A CE-based mRNA profiling method including six targets to estimate the time since deposition of blood stains

Abstract

An association between RNA degradation and the time since deposition (TsD) of a biological stain has previously been demonstrated. Despite the encouraging results obtained with several RNA markers, the variability in results between individuals and analytical approaches limits the method's application in casework. The incorporation of multiple markers into a single prediction model could enhance estimation accuracy. Typically, real-time qPCR has been the primary analytical platform for these studies. However, qPCR requires high sample volumes and involves numerous pipetting steps when analysing multiple markers, increasing the risk of errors.
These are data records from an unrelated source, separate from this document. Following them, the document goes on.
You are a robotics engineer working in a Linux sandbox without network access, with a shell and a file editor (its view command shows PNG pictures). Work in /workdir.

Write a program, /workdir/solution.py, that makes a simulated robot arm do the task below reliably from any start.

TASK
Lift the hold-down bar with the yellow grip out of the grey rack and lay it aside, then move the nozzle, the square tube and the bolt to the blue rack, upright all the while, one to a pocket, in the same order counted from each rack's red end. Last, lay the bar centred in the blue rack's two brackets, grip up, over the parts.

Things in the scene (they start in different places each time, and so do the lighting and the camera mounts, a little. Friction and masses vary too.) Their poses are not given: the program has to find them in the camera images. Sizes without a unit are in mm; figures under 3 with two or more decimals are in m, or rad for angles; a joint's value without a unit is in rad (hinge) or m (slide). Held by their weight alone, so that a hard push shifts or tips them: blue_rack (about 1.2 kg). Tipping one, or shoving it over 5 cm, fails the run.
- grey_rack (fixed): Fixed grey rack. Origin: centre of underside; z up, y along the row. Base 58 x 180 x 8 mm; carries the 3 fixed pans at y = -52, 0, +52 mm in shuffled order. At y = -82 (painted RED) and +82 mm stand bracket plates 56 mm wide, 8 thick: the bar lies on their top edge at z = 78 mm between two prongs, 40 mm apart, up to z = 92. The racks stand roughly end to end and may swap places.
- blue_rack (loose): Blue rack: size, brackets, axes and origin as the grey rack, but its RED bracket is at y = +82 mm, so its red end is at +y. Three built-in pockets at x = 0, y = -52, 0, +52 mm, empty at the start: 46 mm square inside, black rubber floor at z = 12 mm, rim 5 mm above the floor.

In this study, we aim to optimize the TsD analysis by combining six targets in three mRNA markers (S100A12, LGALS2 and CLC) in a PCR multiplex and transitioning the analysis platform from qPCR to capillary electrophoresis (CE). This collaborative effort between the Department of Forensic Research at Oslo University Hospital (Laboratory 1) and the Zurich Institute of Forensic Medicine (ZIFM, Laboratory 2) analysed a total of six sample sets, spanning a period of 0 days up to 1.5 years (551 days), along with a broad set of test samples including different carrier materials. Furthermore, a machine learning model was employed to predict the age of bloodstains, aiming to enhance the precision and reliability of TsD estimations.